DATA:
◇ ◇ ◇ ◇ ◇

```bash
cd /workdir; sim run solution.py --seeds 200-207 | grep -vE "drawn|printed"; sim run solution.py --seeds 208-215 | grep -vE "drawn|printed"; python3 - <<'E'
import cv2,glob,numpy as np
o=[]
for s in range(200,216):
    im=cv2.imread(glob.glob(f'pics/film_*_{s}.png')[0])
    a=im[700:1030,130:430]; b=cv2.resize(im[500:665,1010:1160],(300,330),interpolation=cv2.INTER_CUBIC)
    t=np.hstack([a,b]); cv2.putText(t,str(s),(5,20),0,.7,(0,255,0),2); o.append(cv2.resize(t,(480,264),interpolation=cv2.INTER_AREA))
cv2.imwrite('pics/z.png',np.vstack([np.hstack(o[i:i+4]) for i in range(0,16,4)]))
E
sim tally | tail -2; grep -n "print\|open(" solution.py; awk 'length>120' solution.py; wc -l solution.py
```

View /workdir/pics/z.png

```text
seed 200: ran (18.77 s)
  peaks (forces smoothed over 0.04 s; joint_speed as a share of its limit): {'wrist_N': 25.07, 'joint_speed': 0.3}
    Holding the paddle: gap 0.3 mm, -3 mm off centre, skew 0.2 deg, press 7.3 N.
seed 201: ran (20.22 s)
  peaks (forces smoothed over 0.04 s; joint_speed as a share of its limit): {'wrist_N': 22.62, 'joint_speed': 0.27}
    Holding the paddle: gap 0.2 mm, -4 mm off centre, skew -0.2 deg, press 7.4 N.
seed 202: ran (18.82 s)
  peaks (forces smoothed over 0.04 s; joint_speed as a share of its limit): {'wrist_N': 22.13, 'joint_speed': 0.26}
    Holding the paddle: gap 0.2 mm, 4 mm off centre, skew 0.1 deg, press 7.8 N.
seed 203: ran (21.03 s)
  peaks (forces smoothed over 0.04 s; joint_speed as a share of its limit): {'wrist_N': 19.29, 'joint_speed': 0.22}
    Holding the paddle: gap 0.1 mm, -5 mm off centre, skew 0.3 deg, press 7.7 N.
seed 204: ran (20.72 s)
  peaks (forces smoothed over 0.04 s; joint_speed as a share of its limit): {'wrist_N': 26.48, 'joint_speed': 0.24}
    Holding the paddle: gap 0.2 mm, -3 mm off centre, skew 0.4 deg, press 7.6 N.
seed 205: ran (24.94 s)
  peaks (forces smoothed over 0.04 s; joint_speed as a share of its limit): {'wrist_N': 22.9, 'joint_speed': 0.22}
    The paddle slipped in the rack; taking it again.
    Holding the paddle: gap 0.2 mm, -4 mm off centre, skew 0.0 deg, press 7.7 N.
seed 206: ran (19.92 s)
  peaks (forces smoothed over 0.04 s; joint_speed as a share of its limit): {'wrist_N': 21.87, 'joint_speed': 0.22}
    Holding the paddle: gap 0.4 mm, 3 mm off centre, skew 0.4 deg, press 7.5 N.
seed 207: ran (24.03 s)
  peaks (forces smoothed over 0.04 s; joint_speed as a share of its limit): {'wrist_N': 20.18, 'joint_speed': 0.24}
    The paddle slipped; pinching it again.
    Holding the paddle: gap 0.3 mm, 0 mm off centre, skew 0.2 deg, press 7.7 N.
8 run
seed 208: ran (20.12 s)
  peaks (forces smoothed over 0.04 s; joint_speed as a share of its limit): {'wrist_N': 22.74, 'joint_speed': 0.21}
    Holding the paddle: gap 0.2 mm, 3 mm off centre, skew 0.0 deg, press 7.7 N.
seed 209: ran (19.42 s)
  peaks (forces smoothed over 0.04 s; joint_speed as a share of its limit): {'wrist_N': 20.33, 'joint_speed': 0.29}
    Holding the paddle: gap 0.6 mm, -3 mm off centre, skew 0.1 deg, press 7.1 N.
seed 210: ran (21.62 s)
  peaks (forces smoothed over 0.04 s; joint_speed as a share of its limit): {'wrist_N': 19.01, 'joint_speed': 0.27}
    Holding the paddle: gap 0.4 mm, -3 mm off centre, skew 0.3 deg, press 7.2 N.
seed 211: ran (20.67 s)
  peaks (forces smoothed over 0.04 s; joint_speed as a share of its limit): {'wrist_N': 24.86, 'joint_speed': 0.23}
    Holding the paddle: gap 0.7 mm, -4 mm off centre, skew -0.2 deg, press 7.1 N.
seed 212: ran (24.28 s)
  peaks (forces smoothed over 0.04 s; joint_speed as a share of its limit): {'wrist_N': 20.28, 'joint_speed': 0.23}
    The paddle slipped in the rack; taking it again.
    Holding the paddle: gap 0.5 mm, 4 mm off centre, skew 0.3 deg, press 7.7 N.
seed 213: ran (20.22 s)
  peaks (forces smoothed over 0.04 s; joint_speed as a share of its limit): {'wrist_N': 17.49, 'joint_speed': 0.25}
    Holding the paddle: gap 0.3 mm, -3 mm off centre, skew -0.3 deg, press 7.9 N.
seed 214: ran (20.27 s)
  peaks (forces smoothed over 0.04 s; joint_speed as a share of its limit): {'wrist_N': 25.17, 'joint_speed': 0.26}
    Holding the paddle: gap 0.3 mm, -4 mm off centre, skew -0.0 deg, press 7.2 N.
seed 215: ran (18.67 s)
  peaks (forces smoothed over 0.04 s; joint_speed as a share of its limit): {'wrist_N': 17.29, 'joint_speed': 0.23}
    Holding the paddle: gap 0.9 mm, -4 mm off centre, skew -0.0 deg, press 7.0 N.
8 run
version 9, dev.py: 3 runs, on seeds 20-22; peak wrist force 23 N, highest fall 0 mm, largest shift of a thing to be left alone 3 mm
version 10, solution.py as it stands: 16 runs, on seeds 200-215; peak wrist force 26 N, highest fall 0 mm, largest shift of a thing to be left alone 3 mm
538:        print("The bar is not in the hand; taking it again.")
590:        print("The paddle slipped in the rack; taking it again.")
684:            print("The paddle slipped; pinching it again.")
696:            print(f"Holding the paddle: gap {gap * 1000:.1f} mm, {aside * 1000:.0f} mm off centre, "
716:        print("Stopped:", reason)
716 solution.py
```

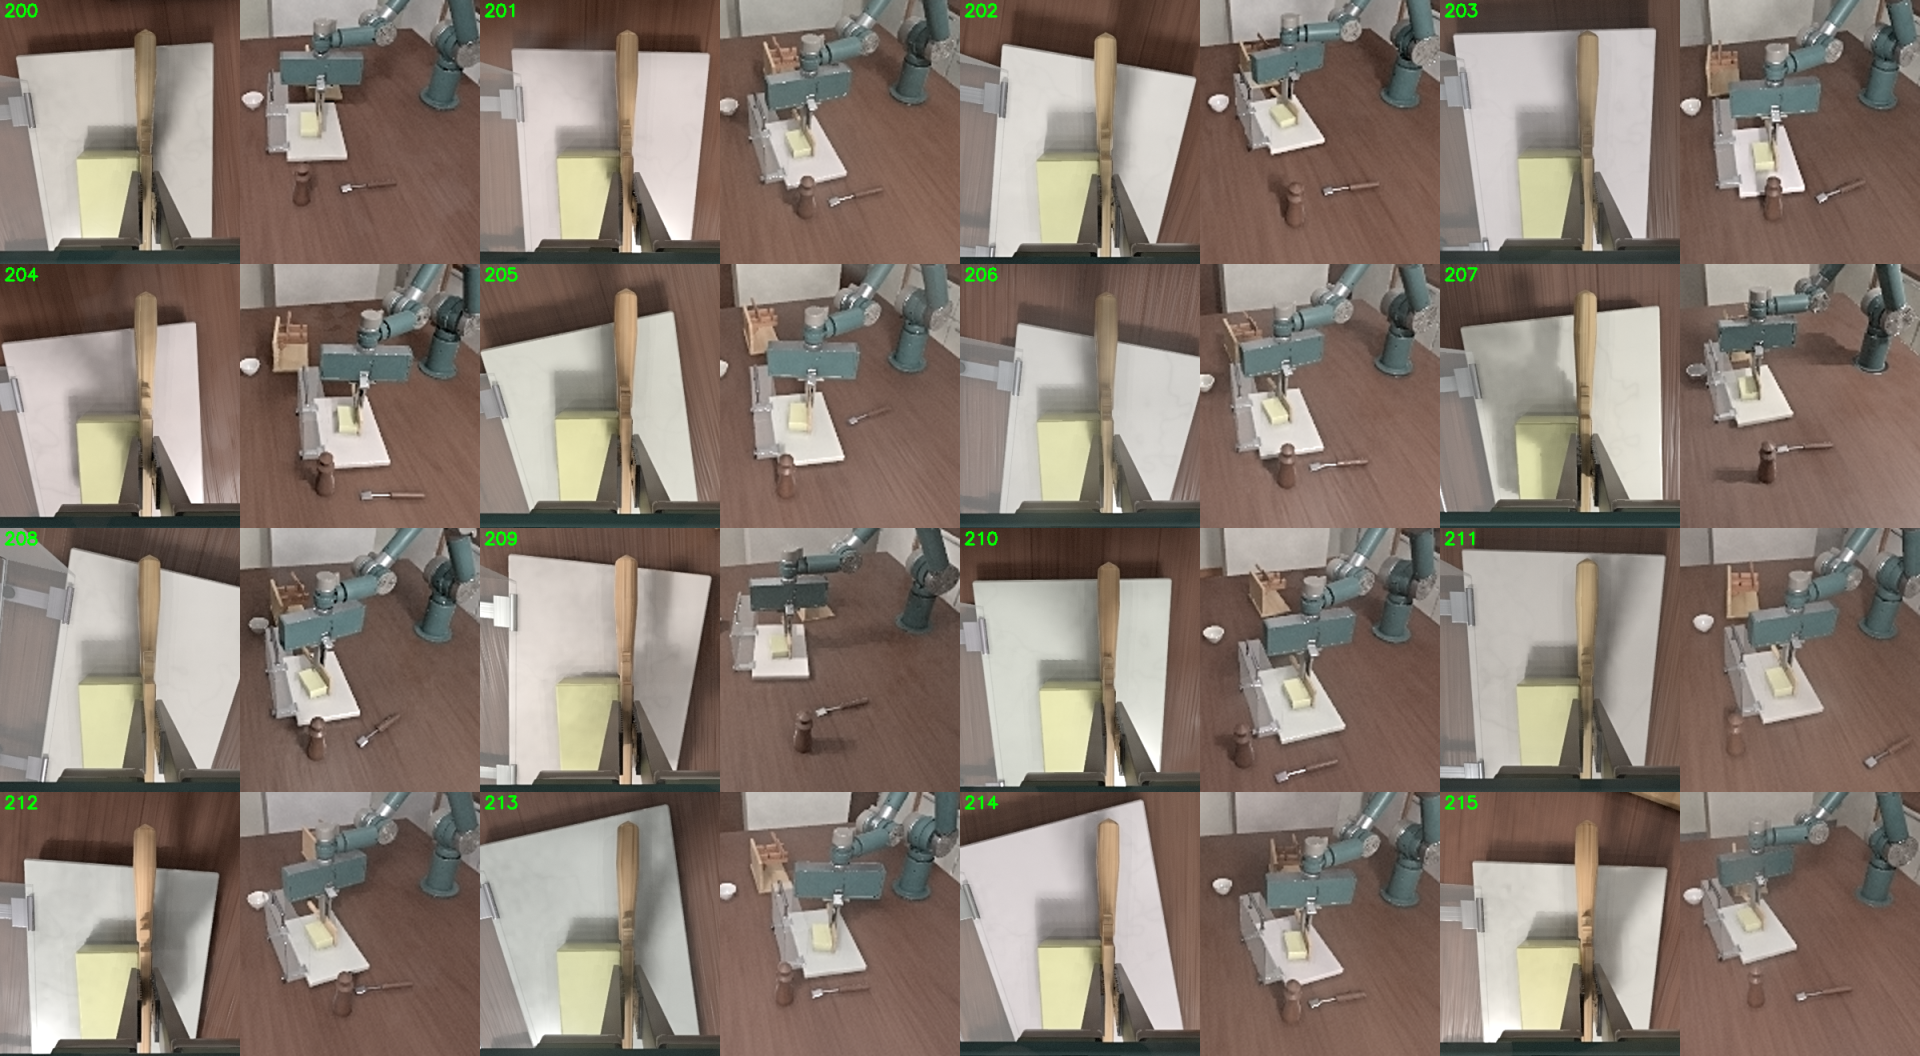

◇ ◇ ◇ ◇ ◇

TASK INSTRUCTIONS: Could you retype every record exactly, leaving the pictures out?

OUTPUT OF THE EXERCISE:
```bash
cd /workdir; sim run solution.py --seeds 200-207 | grep -vE "drawn|printed"; sim run solution.py --seeds 208-215 | grep -vE "drawn|printed"; python3 - <<'E'
import cv2,glob,numpy as np
o=[]
for s in range(200,216):
    im=cv2.imread(glob.glob(f'pics/film_*_{s}.png')[0])
    a=im[700:1030,130:430]; b=cv2.resize(im[500:665,1010:1160],(300,330),interpolation=cv2.INTER_CUBIC)
    t=np.hstack([a,b]); cv2.putText(t,str(s),(5,20),0,.7,(0,255,0),2); o.append(cv2.resize(t,(480,264),interpolation=cv2.INTER_AREA))
cv2.imwrite('pics/z.png',np.vstack([np.hstack(o[i:i+4]) for i in range(0,16,4)]))
E
sim tally | tail -2; grep -n "print\|open(" solution.py; awk 'length>120' solution.py; wc -l solution.py
```

View /workdir/pics/z.png

```text
seed 200: ran (18.77 s)
  peaks (forces smoothed over 0.04 s; joint_speed as a share of its limit): {'wrist_N': 25.07, 'joint_speed': 0.3}
    Holding the paddle: gap 0.3 mm, -3 mm off centre, skew 0.2 deg, press 7.3 N.
seed 201: ran (20.22 s)
  peaks (forces smoothed over 0.04 s; joint_speed as a share of its limit): {'wrist_N': 22.62, 'joint_speed': 0.27}
    Holding the paddle: gap 0.2 mm, -4 mm off centre, skew -0.2 deg, press 7.4 N.
seed 202: ran (18.82 s)
  peaks (forces smoothed over 0.04 s; joint_speed as a share of its limit): {'wrist_N': 22.13, 'joint_speed': 0.26}
    Holding the paddle: gap 0.2 mm, 4 mm off centre, skew 0.1 deg, press 7.8 N.
seed 203: ran (21.03 s)
  peaks (forces smoothed over 0.04 s; joint_speed as a share of its limit): {'wrist_N': 19.29, 'joint_speed': 0.22}
    Holding the paddle: gap 0.1 mm, -5 mm off centre, skew 0.3 deg, press 7.7 N.
seed 204: ran (20.72 s)
  peaks (forces smoothed over 0.04 s; joint_speed as a share of its limit): {'wrist_N': 26.48, 'joint_speed': 0.24}
    Holding the paddle: gap 0.2 mm, -3 mm off centre, skew 0.4 deg, press 7.6 N.
seed 205: ran (24.94 s)
  peaks (forces smoothed over 0.04 s; joint_speed as a share of its limit): {'wrist_N': 22.9, 'joint_speed': 0.22}
    The paddle slipped in the rack; taking it again.
    Holding the paddle: gap 0.2 mm, -4 mm off centre, skew 0.0 deg, press 7.7 N.
seed 206: ran (19.92 s)
  peaks (forces smoothed over 0.04 s; joint_speed as a share of its limit): {'wrist_N': 21.87, 'joint_speed': 0.22}
    Holding the paddle: gap 0.4 mm, 3 mm off centre, skew 0.4 deg, press 7.5 N.
seed 207: ran (24.03 s)
  peaks (forces smoothed over 0.04 s; joint_speed as a share of its limit): {'wrist_N': 20.18, 'joint_speed': 0.24}
    The paddle slipped; pinching it again.
    Holding the paddle: gap 0.3 mm, 0 mm off centre, skew 0.2 deg, press 7.7 N.
8 run
seed 208: ran (20.12 s)
  peaks (forces smoothed over 0.04 s; joint_speed as a share of its limit): {'wrist_N': 22.74, 'joint_speed': 0.21}
    Holding the paddle: gap 0.2 mm, 3 mm off centre, skew 0.0 deg, press 7.7 N.
seed 209: ran (19.42 s)
  peaks (forces smoothed over 0.04 s; joint_speed as a share of its limit): {'wrist_N': 20.33, 'joint_speed': 0.29}
    Holding the paddle: gap 0.6 mm, -3 mm off centre, skew 0.1 deg, press 7.1 N.
seed 210: ran (21.62 s)
  peaks (forces smoothed over 0.04 s; joint_speed as a share of its limit): {'wrist_N': 19.01, 'joint_speed': 0.27}
    Holding the paddle: gap 0.4 mm, -3 mm off centre, skew 0.3 deg, press 7.2 N.
seed 211: ran (20.67 s)
  peaks (forces smoothed over 0.04 s; joint_speed as a share of its limit): {'wrist_N': 24.86, 'joint_speed': 0.23}
    Holding the paddle: gap 0.7 mm, -4 mm off centre, skew -0.2 deg, press 7.1 N.
seed 212: ran (24.28 s)
  peaks (forces smoothed over 0.04 s; joint_speed as a share of its limit): {'wrist_N': 20.28, 'joint_speed': 0.23}
    The paddle slipped in the rack; taking it again.
    Holding the paddle: gap 0.5 mm, 4 mm off centre, skew 0.3 deg, press 7.7 N.
seed 213: ran (20.22 s)
  peaks (forces smoothed over 0.04 s; joint_speed as a share of its limit): {'wrist_N': 17.49, 'joint_speed': 0.25}
    Holding the paddle: gap 0.3 mm, -3 mm off centre, skew -0.3 deg, press 7.9 N.
seed 214: ran (20.27 s)
  peaks (forces smoothed over 0.04 s; joint_speed as a share of its limit): {'wrist_N': 25.17, 'joint_speed': 0.26}
    Holding the paddle: gap 0.3 mm, -4 mm off centre, skew -0.0 deg, press 7.2 N.
seed 215: ran (18.67 s)
  peaks (forces smoothed over 0.04 s; joint_speed as a share of its limit): {'wrist_N': 17.29, 'joint_speed': 0.23}
    Holding the paddle: gap 0.9 mm, -4 mm off centre, skew -0.0 deg, press 7.0 N.
8 run
version 9, dev.py: 3 runs, on seeds 20-22; peak wrist force 23 N, highest fall 0 mm, largest shift of a thing to be left alone 3 mm
version 10, solution.py as it stands: 16 runs, on seeds 200-215; peak wrist force 26 N, highest fall 0 mm, largest shift of a thing to be left alone 3 mm
538:        print("The bar is not in the hand; taking it again.")
590:        print("The paddle slipped in the rack; taking it again.")
684:            print("The paddle slipped; pinching it again.")
696:            print(f"Holding the paddle: gap {gap * 1000:.1f} mm, {aside * 1000:.0f} mm off centre, "
716:        print("Stopped:", reason)
716 solution.py
```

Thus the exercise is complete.